As I look back on 30 years of listening to rap music, I’ve come to realize I take a ton of my leadership style from the music that shaped me growing up. So, since this is my blog, I’m starting a new weekly series for 2012 – the 25 Rap Lyrics That Have Shaped My Leadership Style.

This weeks Lyric:

Tupac – I Ain’t Mad At Cha

“Change, shit
I guess change is good for any of us
Whatever it take for any of y’all niggaz to get up out the hood
Shit, I’m wit cha, I ain’t mad at cha
Got nuttin but love for ya, do your thing boy”

When I first started my HR career I would get so upset over people who decided to leave the organization I was with – and I saw that most of the leadership responded the same way!  If someone decided to leave “us” – we would virtually tear your shirt – that person was “dead” to the organization.  Years later the person would want to come back, and they wouldn’t be able to because they were “black-balled” from the company.  I’m sure many of your organizations are that way today.
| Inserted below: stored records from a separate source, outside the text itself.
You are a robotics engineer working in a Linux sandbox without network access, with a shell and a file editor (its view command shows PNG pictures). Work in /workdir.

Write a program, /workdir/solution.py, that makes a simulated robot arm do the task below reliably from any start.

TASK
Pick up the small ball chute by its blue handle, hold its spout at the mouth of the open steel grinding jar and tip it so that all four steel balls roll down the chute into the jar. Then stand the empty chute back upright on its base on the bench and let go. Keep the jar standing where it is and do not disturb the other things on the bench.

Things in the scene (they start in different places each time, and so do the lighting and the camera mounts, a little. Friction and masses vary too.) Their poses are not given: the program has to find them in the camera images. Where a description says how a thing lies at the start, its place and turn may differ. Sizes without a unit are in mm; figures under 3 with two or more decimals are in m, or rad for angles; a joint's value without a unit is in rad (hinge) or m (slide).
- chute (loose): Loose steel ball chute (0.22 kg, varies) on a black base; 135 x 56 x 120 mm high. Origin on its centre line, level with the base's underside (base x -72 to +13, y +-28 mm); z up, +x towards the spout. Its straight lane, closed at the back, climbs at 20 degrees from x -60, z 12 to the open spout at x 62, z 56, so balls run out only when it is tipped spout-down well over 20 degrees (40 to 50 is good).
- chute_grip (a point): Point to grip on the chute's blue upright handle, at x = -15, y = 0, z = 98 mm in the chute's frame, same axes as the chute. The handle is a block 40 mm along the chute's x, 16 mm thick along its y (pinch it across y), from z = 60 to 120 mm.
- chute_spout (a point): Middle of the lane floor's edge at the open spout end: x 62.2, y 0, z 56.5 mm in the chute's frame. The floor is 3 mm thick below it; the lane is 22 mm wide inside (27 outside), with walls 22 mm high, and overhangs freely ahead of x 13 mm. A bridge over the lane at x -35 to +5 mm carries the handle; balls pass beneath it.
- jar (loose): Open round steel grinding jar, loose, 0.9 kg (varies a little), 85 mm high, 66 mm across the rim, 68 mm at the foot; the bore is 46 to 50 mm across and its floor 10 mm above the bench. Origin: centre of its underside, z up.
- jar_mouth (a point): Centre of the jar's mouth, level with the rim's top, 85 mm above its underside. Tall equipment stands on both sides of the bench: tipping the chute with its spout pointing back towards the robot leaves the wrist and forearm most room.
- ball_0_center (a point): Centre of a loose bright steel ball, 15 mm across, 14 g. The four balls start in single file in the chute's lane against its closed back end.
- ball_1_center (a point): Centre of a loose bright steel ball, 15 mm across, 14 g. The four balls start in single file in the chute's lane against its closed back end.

I had a good HR mentor at one of my HR stops that got me to look at this in a new way, and the Tupac lyric makes me remember this learning.  People leave for all kinds of reasons, and even sometimes you want people to leave your organization – that doesn’t mean that a year or two or three, later – they wouldn’t be the perfect fit to come back.  When a good performer makes the decision to leave my organization now, I ask if there is anything I can do to help in their transition (after I try to talk them into staying).  I try and make it easy for them, because I know it was a tough decision for them, I don’t need to make it tougher.  It’s a small world and I try and have strong relationships that will outlast a job change or two.  If I have a good relationship with a good person – there is a good chance I will want to work with that person again in the future.

I ain’t mad at cha – got nothin but love for ya.

14 Comment to “#25 Rap Lyric that has Shaped my Leadership Style”

  1. My take away from my former VP is simple: is this hire going to be here 5, 7, or 10 years. I was shocked when she asked me this question, but now I understand. No one in the 21st century will hire on and stay there for 35 years and get the gold watch. That is simply not an option. And with 8000 Baby Boomers A DAY turned 65 years of age–we are just seeing the tip of iceberg in terms of turn-over. Tho’ I concur with the last paragraph–we also have to look at the bottom line and one lesson I learned early on was that cost every time there is a turnover in employment is somewhere between $100K and $150K. . .(attributed to the Center for Creative Leadership in Greensboro, NC).

    May 16, 2012
  2. Awesome post and list, Tim! I’ve always said my understanding and application of hood logic and rules are a big part of what make me a good HR person. Thanks for proving my theory right. way to represent! 😉

    Mar 30, 2012
  3. Quick question will lines from “Pimpin’ Ain’t Easy” or “Bit*h Betta Have my Money” make the cut?